The author, an experienced reservoir engineer, mathematician and software developer, has refined this simulator over the past two decades, outlined in detail in Reservoir Engineering in Modern Oilfields: Vertical, Deviated, Horizontal and Multilateral Well Systems (John Wiley, 2016) and Quantitative Methods in Reservoir Engineering, 2nd Edition (Elsevier, 2017). In the present book, we have devised six very difficult flow problems based on client suggestions, which are described in Chapters 4 – 9, and have shown how usable solutions can be obtained in two or less hours of desk time. Our approach models only controlling parameters like multilateral topology, macroscopic reservoir properties, well constraints and drive models. Further, we do not promise forecasts accurate to the last percent – not an unfavorable assessment given that reservoir simulator inputs are rarely known with precision anyway.

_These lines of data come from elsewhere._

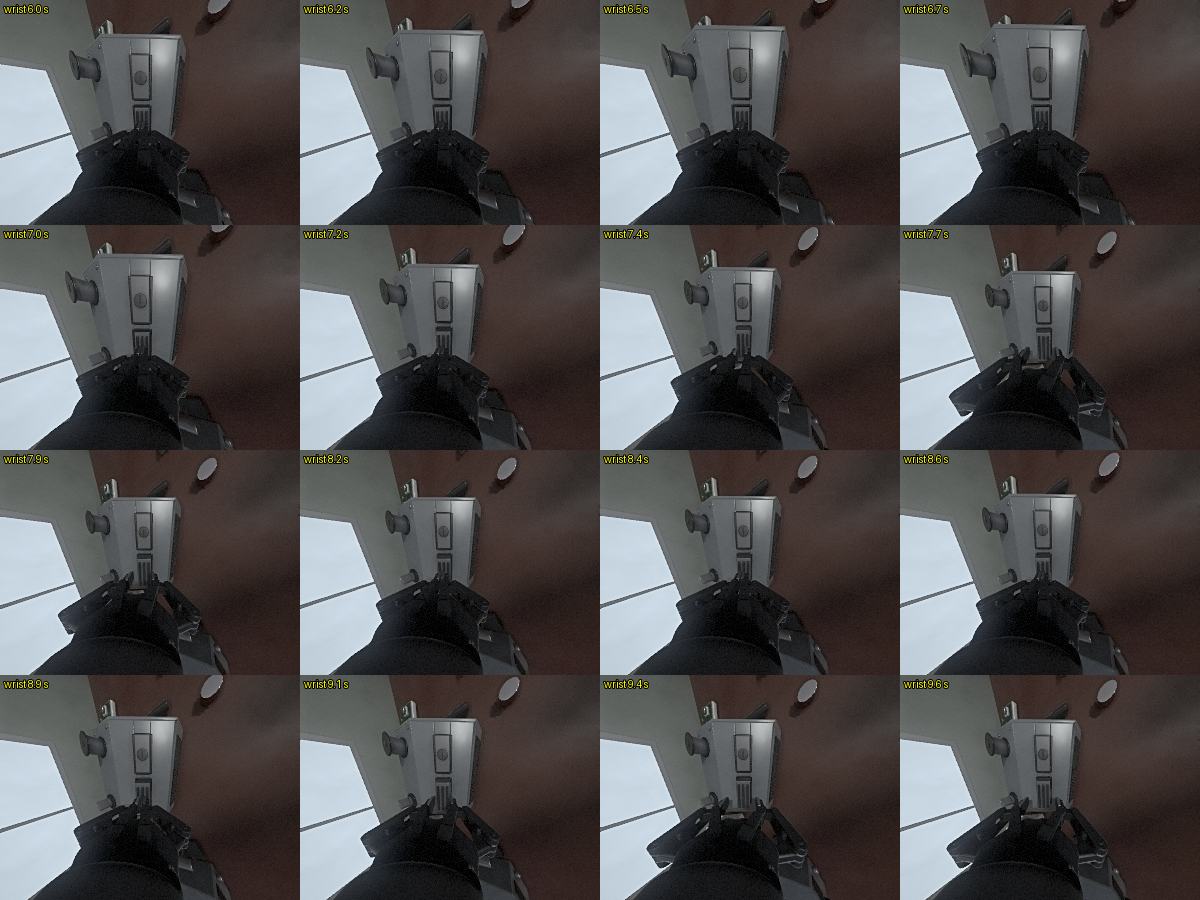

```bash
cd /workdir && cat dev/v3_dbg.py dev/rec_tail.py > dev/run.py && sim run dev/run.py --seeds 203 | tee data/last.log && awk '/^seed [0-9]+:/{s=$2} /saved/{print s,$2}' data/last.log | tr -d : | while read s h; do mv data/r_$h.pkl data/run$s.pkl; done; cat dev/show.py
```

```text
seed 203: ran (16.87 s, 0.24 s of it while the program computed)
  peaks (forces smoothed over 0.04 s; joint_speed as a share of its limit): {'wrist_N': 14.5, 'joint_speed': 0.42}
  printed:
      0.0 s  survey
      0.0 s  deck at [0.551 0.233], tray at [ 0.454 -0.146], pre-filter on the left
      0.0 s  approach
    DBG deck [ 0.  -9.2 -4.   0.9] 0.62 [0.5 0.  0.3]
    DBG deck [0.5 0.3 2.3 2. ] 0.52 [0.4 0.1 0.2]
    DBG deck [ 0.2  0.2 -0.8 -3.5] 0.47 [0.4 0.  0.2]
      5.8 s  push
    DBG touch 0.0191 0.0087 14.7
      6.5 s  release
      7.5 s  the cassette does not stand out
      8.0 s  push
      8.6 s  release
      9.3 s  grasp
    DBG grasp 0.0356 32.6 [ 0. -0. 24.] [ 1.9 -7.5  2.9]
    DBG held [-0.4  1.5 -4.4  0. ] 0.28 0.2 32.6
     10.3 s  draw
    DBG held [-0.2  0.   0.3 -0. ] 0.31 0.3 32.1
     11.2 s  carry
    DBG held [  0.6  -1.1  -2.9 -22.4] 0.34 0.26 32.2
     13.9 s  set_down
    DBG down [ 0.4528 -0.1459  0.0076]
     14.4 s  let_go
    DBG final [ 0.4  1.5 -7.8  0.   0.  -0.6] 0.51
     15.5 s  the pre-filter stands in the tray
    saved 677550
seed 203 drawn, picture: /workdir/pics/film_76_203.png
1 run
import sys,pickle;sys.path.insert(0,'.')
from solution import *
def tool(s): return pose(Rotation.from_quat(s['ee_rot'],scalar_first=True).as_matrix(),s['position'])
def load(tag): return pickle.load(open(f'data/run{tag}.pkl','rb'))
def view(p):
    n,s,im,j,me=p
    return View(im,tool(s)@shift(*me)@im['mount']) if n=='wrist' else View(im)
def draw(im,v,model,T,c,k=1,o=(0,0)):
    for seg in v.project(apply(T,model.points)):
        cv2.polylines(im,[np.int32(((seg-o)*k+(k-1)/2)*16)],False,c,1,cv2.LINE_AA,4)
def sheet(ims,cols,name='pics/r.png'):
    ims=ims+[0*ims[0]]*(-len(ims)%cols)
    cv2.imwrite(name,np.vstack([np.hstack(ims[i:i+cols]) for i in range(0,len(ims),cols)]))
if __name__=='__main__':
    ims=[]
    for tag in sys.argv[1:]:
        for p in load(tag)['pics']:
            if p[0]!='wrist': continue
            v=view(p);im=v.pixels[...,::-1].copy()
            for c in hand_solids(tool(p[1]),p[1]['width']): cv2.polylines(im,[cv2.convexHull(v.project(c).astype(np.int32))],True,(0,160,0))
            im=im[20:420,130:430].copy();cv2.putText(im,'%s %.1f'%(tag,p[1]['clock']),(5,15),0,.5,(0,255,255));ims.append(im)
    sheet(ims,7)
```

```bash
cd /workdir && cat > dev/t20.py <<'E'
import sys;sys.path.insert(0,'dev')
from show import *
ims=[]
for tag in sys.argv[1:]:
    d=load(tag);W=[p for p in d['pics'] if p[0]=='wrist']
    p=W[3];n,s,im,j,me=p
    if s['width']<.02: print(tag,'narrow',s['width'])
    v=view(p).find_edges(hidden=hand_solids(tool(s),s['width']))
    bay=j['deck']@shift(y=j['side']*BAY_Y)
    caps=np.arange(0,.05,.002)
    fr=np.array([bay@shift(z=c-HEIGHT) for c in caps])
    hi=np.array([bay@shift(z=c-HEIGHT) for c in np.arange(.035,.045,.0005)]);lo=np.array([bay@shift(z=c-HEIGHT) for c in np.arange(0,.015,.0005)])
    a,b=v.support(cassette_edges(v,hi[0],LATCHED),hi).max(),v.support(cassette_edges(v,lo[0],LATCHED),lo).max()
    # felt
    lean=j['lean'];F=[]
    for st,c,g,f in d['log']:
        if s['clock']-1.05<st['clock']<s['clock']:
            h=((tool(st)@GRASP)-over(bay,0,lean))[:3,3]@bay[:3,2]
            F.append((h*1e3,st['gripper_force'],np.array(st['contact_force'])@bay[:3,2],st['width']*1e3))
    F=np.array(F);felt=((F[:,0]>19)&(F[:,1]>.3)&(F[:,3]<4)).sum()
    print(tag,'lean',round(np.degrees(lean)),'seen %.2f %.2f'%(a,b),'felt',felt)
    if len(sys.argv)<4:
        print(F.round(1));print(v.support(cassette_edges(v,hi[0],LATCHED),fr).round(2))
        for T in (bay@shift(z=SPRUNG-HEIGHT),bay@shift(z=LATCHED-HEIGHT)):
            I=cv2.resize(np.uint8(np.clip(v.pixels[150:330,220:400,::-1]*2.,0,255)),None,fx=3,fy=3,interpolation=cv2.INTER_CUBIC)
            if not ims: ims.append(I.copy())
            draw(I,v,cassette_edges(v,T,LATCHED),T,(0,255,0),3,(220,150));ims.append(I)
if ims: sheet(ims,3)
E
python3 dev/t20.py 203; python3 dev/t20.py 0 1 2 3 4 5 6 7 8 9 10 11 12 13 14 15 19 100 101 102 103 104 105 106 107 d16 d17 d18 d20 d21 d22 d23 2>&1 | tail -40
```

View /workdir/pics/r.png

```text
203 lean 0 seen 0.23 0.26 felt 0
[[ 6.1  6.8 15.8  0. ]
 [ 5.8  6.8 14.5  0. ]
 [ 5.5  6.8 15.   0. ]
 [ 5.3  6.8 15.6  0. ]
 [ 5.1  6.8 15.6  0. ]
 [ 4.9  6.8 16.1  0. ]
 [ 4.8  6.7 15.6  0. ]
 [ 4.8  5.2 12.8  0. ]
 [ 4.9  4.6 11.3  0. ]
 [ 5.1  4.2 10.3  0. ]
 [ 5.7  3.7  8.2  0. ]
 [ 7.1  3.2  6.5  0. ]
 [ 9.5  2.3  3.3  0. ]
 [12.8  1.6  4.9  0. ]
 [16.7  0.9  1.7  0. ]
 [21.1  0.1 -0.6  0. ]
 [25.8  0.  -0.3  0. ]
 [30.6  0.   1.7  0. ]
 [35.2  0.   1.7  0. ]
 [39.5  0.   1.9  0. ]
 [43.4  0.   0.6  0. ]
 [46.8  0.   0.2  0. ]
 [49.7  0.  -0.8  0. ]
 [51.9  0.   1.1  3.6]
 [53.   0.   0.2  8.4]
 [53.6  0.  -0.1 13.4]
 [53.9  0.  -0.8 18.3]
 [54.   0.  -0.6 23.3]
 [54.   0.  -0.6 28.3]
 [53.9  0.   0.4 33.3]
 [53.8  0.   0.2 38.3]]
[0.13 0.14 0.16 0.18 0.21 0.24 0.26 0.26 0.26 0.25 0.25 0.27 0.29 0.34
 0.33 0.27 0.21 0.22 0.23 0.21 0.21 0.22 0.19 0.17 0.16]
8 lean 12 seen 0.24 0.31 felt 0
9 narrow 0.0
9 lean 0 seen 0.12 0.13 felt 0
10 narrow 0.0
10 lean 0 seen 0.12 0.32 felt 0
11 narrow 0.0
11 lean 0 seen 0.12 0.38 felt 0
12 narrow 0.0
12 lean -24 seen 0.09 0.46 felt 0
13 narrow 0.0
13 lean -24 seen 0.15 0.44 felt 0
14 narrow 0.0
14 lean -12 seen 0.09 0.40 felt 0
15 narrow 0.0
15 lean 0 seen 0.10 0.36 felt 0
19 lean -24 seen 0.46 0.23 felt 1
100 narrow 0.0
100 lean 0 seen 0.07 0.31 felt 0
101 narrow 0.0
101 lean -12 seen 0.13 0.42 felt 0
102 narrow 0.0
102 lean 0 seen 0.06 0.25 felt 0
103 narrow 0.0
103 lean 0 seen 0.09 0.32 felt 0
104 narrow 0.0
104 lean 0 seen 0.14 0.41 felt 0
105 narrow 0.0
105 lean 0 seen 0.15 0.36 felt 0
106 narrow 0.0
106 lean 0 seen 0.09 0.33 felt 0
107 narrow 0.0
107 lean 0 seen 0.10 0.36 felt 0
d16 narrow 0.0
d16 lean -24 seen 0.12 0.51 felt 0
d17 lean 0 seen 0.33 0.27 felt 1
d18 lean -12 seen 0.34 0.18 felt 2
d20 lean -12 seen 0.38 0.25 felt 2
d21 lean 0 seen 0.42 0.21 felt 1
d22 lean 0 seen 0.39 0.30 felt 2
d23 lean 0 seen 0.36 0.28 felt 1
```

And we’ll explain why many competing models, despite their high costs and resource intensive requirements, actually deliver much less. But our simulator is accurate and easy to use. It will most likely recommend the better choice in comparative runs and describe how production will respond to changes in well position, type and trajectory. If one drilling scenario predicts 15% more production, you’re probably in luck and won’t lose. We have taken a presentation approach where problems and solutions are summarized early on, as if written for trade journal publication, with details available later to interested readers. This provides a rapid, "bird’s eye" perspective of our technology and capabilities, and will prove useful to those anxious to duplicate our results and test drive a new simulation engine that’s programmed to roar.

 

Wilson C. Chin, Ph.D., M.I.T.

Houston, Texas

Email: wilsonchin@aol.com

 

Acknowledgements

The Fourth of July will long remain my day of revelation for 2019. I awoke from an overseas trip to the Wall Street Journal article, "A Fracking Experiment Fails to Pump as Predicted," describing one company’s experience with production problems arising from wells drilled too closely together.

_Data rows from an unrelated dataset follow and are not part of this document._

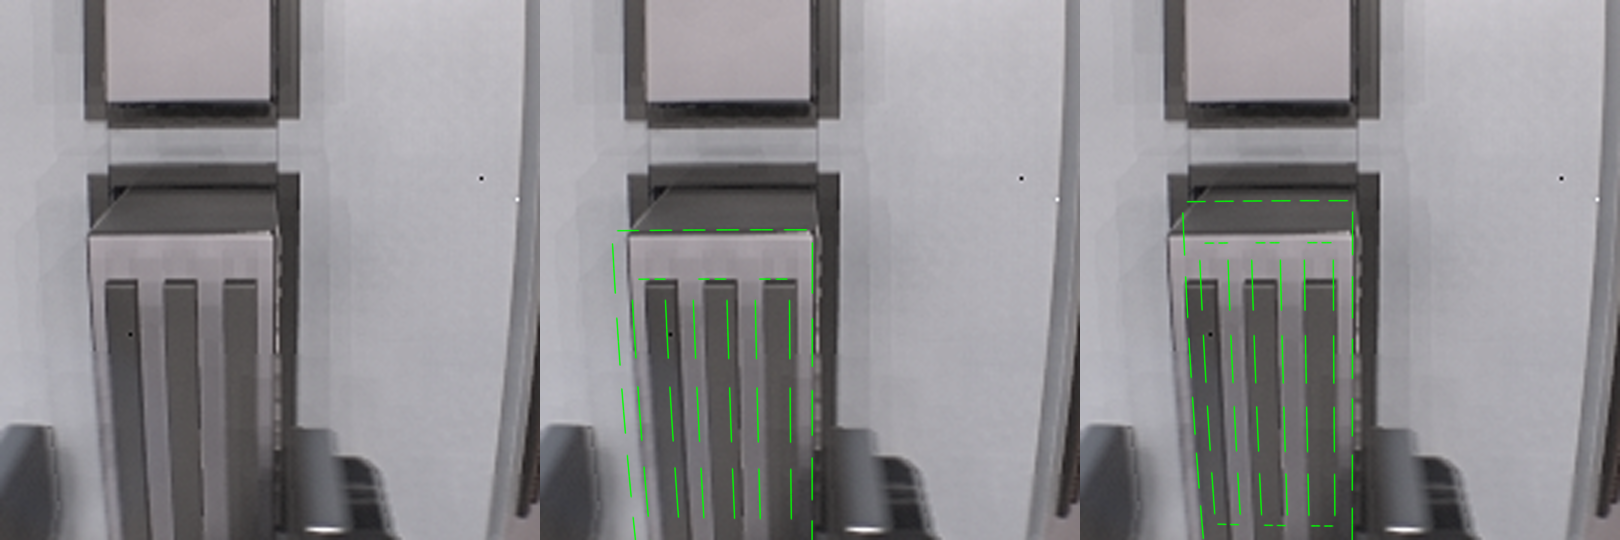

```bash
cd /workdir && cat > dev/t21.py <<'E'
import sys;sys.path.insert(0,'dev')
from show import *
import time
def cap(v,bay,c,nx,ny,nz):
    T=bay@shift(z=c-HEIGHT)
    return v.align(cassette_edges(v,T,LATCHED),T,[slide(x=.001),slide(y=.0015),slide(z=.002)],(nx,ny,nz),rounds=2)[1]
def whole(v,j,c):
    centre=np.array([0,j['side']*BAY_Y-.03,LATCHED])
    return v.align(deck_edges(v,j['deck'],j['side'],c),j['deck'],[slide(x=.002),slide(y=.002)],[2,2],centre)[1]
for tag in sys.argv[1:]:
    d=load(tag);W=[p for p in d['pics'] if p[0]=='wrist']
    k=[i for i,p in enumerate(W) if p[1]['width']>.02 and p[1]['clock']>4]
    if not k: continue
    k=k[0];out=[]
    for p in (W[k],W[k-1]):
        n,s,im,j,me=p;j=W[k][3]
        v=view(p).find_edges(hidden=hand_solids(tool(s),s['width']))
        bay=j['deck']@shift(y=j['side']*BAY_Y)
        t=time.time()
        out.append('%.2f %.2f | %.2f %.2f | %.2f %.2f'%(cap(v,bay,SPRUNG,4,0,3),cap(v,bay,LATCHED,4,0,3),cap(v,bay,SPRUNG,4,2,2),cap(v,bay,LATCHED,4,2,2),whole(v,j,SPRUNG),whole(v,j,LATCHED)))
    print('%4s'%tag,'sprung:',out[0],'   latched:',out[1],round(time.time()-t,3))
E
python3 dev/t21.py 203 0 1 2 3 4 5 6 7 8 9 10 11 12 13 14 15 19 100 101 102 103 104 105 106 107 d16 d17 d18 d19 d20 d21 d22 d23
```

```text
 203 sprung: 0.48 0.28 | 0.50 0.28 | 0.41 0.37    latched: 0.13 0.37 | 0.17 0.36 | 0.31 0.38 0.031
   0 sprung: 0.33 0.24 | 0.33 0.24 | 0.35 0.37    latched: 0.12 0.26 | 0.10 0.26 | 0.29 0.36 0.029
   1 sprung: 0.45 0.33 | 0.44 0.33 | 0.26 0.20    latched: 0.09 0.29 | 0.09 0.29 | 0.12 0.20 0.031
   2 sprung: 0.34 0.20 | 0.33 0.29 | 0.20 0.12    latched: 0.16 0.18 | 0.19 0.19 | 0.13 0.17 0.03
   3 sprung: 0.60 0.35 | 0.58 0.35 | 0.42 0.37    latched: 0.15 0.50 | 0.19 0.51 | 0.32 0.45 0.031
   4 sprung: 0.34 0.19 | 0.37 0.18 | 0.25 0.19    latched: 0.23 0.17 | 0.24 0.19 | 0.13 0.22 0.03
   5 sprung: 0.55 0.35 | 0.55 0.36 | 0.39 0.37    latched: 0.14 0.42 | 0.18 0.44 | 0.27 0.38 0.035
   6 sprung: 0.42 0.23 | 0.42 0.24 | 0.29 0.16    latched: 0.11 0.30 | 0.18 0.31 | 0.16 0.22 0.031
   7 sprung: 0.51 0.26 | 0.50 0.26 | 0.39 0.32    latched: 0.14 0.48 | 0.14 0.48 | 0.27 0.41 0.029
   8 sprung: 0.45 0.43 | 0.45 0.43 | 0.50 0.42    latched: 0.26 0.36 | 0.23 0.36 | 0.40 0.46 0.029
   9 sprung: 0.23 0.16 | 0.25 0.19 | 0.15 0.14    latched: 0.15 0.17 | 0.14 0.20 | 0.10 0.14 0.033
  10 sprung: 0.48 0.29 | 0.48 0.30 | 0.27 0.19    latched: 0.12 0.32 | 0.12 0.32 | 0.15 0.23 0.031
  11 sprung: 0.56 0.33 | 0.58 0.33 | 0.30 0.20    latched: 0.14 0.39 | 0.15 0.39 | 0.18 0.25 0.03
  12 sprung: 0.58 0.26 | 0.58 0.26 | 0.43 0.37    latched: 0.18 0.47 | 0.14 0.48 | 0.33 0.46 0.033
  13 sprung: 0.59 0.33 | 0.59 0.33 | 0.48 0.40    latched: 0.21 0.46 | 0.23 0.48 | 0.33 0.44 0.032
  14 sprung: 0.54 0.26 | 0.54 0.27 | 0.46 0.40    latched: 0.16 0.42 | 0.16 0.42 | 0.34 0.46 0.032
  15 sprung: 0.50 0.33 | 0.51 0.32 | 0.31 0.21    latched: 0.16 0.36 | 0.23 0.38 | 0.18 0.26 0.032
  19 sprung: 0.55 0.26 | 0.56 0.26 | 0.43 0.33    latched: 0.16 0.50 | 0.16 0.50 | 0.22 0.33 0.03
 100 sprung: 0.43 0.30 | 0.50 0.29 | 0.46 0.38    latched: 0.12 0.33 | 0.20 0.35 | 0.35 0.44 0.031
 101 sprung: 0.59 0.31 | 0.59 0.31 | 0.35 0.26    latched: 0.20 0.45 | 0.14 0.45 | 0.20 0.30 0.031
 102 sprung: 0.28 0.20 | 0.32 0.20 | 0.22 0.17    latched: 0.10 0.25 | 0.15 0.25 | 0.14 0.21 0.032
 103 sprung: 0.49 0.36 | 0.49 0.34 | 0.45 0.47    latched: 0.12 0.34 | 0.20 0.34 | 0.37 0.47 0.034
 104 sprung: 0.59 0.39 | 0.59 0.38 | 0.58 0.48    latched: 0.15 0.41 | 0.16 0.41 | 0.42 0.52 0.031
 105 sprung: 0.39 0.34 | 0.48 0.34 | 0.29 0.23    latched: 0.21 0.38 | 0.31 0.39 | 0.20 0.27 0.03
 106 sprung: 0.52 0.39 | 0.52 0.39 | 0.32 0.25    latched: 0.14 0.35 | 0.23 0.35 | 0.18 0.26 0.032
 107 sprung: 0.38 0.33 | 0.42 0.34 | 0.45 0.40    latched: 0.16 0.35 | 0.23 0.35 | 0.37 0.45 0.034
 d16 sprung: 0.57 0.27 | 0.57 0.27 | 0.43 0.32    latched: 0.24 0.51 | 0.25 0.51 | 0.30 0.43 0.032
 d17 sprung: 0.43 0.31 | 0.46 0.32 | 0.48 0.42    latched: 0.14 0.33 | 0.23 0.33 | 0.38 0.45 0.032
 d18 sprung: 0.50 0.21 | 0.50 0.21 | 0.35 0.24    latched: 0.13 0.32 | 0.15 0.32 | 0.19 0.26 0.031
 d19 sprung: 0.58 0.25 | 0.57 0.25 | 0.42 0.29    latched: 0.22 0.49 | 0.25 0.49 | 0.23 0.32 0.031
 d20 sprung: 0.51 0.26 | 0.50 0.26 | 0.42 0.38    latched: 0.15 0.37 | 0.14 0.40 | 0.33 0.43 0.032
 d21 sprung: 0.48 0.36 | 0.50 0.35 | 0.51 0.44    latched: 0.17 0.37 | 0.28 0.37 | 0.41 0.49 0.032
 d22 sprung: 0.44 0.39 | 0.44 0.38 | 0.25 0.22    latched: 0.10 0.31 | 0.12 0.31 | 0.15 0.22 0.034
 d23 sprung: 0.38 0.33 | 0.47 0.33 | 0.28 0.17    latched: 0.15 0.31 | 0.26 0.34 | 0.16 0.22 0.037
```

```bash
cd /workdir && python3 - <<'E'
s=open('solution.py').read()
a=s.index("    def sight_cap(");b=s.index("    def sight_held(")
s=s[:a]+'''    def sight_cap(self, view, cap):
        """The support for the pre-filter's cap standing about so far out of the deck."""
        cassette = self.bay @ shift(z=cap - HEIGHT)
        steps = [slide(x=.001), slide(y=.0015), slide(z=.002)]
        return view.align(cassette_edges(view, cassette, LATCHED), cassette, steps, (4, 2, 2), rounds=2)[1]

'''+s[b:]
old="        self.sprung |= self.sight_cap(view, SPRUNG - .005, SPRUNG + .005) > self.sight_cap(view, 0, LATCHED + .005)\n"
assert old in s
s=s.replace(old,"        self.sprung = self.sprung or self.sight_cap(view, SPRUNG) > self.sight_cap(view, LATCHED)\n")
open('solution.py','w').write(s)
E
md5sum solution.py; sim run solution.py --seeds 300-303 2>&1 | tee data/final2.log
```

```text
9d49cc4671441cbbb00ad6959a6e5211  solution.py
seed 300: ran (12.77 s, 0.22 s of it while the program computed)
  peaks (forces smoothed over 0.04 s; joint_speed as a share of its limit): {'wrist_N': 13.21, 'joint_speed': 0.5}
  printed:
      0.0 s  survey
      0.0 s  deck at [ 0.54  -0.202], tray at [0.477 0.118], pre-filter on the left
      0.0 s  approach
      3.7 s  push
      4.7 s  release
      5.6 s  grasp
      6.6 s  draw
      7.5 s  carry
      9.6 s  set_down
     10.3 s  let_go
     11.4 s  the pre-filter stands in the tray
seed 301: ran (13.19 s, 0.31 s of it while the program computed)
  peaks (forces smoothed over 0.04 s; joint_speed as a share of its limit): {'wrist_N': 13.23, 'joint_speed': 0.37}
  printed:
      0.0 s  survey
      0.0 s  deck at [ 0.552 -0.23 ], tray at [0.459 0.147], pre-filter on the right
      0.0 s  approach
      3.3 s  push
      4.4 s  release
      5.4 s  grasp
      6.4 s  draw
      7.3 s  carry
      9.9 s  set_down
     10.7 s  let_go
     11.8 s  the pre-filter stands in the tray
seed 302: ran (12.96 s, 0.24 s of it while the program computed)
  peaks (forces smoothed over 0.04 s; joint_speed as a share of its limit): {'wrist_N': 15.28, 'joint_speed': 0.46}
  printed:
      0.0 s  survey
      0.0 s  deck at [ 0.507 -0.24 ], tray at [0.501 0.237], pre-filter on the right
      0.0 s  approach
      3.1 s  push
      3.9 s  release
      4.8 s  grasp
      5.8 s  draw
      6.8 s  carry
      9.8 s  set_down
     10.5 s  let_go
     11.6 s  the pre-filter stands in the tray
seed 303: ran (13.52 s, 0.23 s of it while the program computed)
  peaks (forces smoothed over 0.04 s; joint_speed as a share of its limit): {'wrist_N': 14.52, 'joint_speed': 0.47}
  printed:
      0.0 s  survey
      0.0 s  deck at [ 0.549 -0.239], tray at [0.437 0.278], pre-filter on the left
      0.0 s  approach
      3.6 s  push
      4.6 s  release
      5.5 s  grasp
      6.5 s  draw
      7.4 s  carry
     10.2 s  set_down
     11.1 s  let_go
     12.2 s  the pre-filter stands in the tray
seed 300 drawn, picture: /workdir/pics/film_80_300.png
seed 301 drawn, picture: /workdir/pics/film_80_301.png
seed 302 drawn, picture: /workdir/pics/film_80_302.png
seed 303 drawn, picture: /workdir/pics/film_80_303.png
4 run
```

Two years ago, a major supersize fracking operation that many said would represent the future of the U.S. drilling boom was initiated. To reduce costs and avoid problems that can occur when single shale wells are spaced too closely together, an experiment was begun where as many as sixty oil and natural-gas wells would be completed from one location. While many looked promising in 2017, their performance had fallen off very significantly (e.g., compare Figures 9.1.6 and 9.1.7).

It turned out the problem afflicted an entire industry. Magic rules of thumb, many lacking in reservoir engineering rigor, proliferated. Two hundred feet, then three hundred, then ever increasing separations would be key to productivity. But this was nothing new. In 2014, the senior author attended an industry seminar where one company expert, asked how fracture densities were selected, replied, "If a competitor adopted a hundred fracs, we’d go two hundred."

The WSJ article was not the first to warn of such problems. But it was key to highlighting industry issues that I was unaware of. I would research and study the literature. Spend sleepless nights dreading nightmares. Worry about unknowns rapidly becoming reality. About "frac hits," "parent-child interference, the need for new petrophysics, and how complexities with multilaterals defied analysis.

And "analytical versus ‘data driven’ approaches," as if statistics could replace predictive models ground in physical principles. This book shows how difficult problems can be simply studied using rapid, interactive, but rigorous methods. Over several weeks, the authors devised challenging scenarios showing that key features can be modeled, solved and understood . . . plus carefully documenting our findings.

And so, thank you, Brad Olson, for writing an excellent and enlightening piece; to Xiaoying, for your diligence and hard work; and, as usual, Phil Carmical, Publisher and Acquisition Editor, for your support, interest and keeping the faith all these years.